AUTHORITY TO REGISTER RAVASAM

DEVELOPMENT COMPANY LIMITED USING NOMINEES

We, Ravate Farouk and Samourgompoulle Justin hereby authorize Mr. Philemon Koech, Advocate of KIPKENDA, LILAN & KOECK ADVOCATES to register Ravasam Development Company Limited using such two nominees as the said firm shall appoint.  That the said Nominee will hold 1 share each for purposes of registration only and that they shall sign Transfer forms for the said shares in our names RAVATE FAROUK and SAMOURGOMPOULLE JUSTIN

Dated at L,il de la ReUnion this  18th day of July 2008

Signed by:

RAVATE FAROUK

SAMOURGOMPOULLE JUSTIN

28.   Ravate states that Agbeko was only an employee of the company hired at a salary of Kshs.50,000. 00 per month.  In this regard, is a contract of service dated 28th April 2009 (Plaintiff exhibit Pages 58-59) in which Agbeko is described as an employee of Ravate to provide coordination, supervisory and related services to the employer in respect of the project.  The project being the construction of Elysee Plaza.
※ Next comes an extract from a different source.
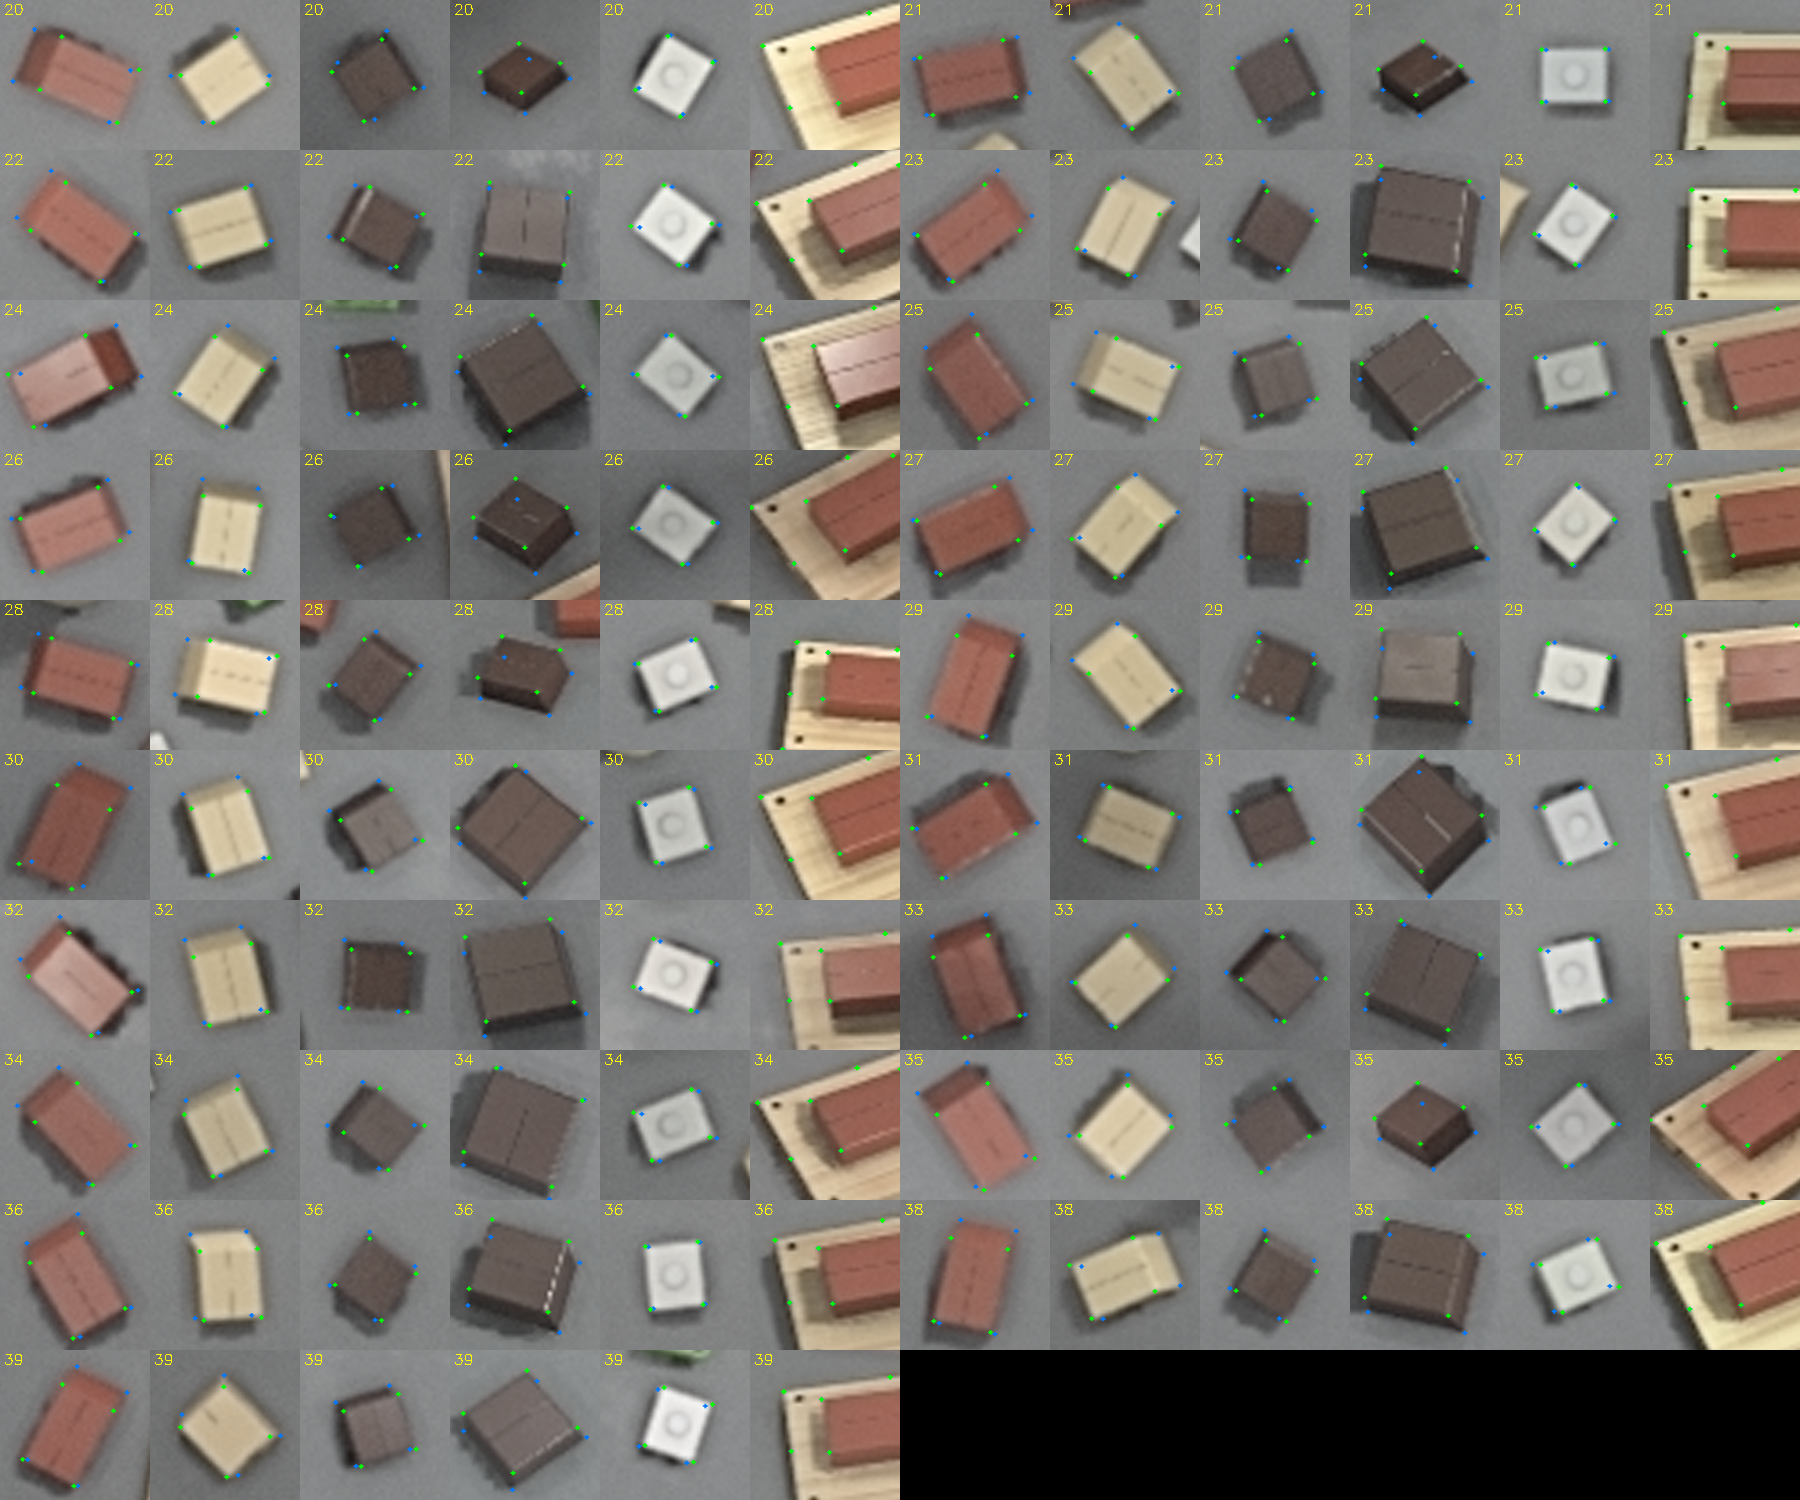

29.   In cross-examination and consistent with his client’s case, counsel for Agbeko and Nyambok suggested to Ravate that the “acknowledgment of shareholding” was merely to be used for purposes of bringing the funds into Kenya.  He responded;

“All that I am confirming is that all these(sic), I sent all this money and this document was given to me by my Advocate”.
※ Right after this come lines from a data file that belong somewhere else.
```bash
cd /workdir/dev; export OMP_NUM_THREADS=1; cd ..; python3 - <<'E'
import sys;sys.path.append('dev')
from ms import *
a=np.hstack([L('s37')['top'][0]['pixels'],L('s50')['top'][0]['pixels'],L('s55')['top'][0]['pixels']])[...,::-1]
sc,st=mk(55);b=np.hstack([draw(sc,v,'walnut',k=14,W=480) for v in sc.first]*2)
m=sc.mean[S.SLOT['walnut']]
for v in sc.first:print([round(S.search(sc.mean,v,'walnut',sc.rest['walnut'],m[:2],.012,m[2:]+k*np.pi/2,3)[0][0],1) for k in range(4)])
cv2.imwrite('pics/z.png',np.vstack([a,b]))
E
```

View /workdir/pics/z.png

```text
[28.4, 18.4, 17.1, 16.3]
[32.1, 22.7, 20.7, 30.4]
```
30. This Court is unable to find that this important document was to be used by the Plaintiffs as a document of evidence to his bankers merely for purposes of processing the transfer of funds into the country. The evidence is not sufficiently cogent.  Further, while Agbeko and Nyambok suggest that the nominee arrangement was a ploy by the Plaintiffs to evade payment of tax in their place of residence being the Island of Reunion, the Defendants led no evidence to this effect and no serious effort, if any, was made to extract a concession of that nature from Ravate. The allegation against Ravate and Justin was that the two were engaged in tax evasion (a crime) and which required proof to the standard required by law.  Higher than a balance of probability yet not beyond reasonable doubt.  This threshold was not met by the 1st and 2nd Defendants.

31. That leaves the acknowledgment of shareholding unscathed.  The law is that in the absence of fraud or rectification or such like circumstances, Agebko’s oral evidence cannot be admitted to add to or vary a contract, deed or other written instrument (See for example the decision of Khamoni J in Housing Finance Company of Kenya Limited v Palm Homes Limited & 2 others [2002]2 KLR referred to this Court by Counsel for the Plaintiffs).  This court reaches a conclusion that the acknowledgment meant what it said and it is the duty of this Court to uphold the intention of the makers which is explicitly and readily revealed therein.  For good measure I reproduce it:-

ACKNOWLEDGMENT AS TO SHAREHOLDING

We, ERIC AGBEKO GHANIAN PASSPORT NUMBER H097885 of Post Box Office Number 46937 Nairobi and PHILIP NYAMBOK ID No. 0300788 of Post Box Office Number 46937 Nairobi do hereby confirm that we are holding one share each in RAVASAM DEVELOPMENT COMPANY limited in trust for MR. FAROUK RAVATE and MR. JUSTIN SAMOURGOMPOULLE of Reunion Islands, Republic of France or any entity that they will incorporate.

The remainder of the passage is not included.